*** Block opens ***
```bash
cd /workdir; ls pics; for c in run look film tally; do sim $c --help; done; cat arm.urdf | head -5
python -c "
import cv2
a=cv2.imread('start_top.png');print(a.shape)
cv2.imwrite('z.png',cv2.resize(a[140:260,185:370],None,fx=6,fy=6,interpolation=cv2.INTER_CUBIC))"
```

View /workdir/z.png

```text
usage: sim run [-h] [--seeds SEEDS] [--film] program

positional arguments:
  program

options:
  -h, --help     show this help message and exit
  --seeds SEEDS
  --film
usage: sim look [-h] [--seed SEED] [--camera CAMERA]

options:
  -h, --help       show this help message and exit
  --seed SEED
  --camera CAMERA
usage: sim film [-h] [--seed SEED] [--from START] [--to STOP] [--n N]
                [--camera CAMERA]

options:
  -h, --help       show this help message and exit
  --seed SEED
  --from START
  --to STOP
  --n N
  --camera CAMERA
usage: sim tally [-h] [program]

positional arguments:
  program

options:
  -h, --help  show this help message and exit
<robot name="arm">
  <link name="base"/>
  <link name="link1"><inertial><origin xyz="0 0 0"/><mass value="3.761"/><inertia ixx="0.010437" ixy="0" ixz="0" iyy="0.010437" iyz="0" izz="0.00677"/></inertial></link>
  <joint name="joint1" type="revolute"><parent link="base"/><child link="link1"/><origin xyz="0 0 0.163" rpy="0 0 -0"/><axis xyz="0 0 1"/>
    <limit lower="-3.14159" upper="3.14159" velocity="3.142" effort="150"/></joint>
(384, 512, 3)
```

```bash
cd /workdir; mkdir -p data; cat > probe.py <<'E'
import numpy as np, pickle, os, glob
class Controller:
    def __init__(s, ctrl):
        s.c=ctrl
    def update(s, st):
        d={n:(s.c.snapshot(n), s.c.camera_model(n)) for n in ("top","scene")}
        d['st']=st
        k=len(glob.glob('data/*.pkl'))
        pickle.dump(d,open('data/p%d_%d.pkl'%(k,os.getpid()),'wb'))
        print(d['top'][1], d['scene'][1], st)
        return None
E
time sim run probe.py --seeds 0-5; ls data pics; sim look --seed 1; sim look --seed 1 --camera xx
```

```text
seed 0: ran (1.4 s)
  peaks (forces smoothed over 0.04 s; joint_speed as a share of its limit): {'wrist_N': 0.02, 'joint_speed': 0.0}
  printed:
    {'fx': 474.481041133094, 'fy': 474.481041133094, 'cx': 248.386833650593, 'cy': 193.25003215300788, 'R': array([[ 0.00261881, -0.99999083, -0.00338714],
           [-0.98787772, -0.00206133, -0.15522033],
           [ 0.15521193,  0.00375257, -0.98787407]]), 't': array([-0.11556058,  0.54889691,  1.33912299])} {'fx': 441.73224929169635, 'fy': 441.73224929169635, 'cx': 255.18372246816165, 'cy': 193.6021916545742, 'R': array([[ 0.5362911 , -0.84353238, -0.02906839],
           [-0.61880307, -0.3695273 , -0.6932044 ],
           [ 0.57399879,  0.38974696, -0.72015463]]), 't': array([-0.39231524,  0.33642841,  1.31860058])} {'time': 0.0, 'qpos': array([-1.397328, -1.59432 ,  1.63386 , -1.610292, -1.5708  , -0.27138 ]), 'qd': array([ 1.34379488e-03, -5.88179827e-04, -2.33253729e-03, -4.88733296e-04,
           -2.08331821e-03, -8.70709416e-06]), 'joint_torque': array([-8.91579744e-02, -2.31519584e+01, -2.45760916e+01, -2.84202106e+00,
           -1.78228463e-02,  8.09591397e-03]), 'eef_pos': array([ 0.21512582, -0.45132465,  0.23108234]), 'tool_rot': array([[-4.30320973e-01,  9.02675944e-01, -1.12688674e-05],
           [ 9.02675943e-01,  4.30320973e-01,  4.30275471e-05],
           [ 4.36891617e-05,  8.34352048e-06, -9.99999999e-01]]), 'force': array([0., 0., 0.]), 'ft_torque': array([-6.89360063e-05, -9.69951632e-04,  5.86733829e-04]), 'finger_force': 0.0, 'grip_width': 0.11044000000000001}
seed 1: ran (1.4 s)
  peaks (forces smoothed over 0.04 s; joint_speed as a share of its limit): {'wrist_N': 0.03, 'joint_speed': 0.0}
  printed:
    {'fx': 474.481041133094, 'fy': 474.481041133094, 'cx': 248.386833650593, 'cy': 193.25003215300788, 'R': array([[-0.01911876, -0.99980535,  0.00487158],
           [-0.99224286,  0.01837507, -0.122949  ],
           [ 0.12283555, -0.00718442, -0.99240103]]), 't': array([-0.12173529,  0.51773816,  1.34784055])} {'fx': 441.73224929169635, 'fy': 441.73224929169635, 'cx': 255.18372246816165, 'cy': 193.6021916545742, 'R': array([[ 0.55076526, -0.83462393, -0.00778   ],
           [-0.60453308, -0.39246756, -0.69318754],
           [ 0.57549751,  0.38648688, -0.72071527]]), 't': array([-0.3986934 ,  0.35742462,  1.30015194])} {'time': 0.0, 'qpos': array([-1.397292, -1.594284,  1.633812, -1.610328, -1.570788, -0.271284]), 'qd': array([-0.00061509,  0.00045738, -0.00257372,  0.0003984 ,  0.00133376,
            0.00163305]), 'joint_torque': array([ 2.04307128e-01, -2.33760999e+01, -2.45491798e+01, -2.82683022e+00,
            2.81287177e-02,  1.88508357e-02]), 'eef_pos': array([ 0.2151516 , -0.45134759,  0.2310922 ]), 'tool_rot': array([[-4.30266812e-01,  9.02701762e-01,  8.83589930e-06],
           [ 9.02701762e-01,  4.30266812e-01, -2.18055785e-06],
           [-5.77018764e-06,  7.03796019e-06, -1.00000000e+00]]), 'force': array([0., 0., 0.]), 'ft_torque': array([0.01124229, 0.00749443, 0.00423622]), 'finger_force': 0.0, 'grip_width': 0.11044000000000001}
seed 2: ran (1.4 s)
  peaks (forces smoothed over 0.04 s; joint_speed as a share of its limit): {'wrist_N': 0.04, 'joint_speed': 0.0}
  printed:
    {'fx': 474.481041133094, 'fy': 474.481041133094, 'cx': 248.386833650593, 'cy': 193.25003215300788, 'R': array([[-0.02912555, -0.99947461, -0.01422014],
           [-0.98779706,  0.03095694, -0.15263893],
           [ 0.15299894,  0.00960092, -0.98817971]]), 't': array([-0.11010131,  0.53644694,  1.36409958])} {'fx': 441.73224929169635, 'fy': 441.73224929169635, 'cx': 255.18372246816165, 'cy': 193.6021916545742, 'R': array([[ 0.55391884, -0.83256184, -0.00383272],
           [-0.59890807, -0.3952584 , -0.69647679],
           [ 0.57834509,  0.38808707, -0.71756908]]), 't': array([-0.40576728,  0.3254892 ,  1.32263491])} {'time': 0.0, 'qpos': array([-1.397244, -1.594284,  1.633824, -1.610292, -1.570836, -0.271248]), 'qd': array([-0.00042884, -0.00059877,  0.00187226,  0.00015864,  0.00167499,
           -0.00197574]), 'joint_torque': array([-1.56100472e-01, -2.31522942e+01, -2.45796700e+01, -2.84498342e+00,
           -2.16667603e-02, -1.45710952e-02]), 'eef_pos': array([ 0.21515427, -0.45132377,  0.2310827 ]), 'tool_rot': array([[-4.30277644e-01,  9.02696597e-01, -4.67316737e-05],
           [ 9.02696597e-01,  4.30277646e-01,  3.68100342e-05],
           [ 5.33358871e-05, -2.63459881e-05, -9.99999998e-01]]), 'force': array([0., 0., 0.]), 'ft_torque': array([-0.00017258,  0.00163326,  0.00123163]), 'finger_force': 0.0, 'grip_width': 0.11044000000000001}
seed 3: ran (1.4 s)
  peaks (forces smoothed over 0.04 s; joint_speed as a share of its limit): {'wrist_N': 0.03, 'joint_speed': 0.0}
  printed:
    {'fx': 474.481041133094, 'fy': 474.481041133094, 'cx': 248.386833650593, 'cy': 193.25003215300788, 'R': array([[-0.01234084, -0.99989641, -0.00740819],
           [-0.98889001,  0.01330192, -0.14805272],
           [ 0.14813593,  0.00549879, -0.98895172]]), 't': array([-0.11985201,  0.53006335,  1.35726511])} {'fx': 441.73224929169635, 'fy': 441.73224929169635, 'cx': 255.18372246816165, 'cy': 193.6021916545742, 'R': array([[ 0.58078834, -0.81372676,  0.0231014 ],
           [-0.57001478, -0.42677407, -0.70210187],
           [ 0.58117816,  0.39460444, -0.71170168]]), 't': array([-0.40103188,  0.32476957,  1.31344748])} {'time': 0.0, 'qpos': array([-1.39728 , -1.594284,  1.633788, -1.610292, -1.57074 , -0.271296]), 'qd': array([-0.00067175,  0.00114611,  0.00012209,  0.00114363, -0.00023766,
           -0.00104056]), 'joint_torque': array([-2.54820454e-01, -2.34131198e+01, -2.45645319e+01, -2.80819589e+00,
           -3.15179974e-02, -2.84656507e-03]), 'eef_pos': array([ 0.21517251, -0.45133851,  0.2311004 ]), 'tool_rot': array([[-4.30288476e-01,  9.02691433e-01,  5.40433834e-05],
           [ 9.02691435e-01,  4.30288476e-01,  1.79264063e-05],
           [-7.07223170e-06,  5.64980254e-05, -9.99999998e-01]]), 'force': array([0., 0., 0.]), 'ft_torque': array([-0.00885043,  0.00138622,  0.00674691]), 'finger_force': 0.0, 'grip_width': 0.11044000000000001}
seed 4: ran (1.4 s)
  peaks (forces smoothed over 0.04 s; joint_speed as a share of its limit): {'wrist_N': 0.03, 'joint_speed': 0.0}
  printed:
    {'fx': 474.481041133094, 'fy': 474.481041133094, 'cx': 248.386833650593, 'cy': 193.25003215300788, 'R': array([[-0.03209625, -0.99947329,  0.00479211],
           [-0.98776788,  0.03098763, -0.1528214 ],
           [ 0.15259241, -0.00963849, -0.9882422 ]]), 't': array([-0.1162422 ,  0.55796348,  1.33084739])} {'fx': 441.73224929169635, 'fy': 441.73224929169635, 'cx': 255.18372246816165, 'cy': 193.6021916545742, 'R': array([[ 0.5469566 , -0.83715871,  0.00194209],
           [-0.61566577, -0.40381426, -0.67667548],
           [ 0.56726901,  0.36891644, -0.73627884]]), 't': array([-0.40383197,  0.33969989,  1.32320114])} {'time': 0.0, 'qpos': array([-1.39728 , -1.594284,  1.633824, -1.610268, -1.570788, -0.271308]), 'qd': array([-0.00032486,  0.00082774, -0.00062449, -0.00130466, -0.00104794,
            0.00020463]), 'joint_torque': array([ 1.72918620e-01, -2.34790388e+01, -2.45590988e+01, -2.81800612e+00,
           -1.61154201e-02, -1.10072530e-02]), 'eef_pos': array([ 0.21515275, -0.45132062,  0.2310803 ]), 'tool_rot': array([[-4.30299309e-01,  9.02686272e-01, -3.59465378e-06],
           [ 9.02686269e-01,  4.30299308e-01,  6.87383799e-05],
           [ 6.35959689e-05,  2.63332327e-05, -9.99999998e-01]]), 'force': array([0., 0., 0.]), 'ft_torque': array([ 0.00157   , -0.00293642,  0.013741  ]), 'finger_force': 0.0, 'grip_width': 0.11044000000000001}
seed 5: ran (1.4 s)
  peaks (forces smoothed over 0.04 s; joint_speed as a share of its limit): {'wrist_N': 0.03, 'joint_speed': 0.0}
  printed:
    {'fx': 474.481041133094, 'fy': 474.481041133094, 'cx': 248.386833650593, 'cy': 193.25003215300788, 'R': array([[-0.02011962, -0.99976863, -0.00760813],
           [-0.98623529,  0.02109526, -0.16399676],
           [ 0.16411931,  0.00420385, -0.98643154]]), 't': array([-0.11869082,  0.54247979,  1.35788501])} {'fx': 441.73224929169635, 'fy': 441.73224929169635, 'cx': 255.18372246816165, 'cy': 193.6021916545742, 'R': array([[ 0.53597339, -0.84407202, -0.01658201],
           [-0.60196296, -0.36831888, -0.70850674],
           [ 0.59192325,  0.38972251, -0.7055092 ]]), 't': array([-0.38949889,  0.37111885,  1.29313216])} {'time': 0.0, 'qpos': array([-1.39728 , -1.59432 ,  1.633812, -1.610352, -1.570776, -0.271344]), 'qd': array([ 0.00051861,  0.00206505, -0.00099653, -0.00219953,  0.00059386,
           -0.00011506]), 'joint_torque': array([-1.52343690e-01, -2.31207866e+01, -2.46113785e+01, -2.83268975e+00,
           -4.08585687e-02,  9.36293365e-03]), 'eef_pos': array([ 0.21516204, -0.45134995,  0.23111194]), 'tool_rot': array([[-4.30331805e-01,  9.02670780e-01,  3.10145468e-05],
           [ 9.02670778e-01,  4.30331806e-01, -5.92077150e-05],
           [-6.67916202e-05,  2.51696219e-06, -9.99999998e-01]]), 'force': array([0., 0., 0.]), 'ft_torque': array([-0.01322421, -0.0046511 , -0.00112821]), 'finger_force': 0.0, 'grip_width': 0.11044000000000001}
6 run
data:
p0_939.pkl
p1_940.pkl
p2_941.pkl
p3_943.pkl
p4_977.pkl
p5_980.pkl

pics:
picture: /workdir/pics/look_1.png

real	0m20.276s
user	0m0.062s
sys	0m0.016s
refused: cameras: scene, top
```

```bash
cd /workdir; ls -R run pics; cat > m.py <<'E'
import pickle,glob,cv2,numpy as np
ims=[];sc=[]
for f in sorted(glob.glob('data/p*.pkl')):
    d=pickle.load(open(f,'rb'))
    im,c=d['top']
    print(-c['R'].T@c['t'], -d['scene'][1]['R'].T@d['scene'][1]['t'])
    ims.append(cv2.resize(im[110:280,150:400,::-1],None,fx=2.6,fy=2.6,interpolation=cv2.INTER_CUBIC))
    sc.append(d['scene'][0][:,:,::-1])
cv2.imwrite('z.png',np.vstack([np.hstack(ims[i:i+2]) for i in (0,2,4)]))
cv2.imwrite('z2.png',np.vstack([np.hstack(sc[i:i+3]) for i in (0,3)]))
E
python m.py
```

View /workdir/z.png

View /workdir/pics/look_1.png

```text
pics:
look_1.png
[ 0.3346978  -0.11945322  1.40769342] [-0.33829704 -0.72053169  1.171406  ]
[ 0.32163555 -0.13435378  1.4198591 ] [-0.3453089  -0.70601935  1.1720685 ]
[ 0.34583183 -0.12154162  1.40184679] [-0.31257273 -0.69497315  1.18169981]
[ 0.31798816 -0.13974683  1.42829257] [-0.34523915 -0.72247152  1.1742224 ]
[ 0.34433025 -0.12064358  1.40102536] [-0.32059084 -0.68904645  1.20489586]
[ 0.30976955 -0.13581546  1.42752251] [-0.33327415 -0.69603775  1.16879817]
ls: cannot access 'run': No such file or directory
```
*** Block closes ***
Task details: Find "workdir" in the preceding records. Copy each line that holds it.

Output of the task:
cd /workdir; ls pics; for c in run look film tally; do sim $c --help; done; cat arm.urdf | head -5
View /workdir/z.png
cd /workdir; mkdir -p data; cat > probe.py <<'E'
picture: /workdir/pics/look_1.png
cd /workdir; ls -R run pics; cat > m.py <<'E'
View /workdir/z.png
View /workdir/pics/look_1.png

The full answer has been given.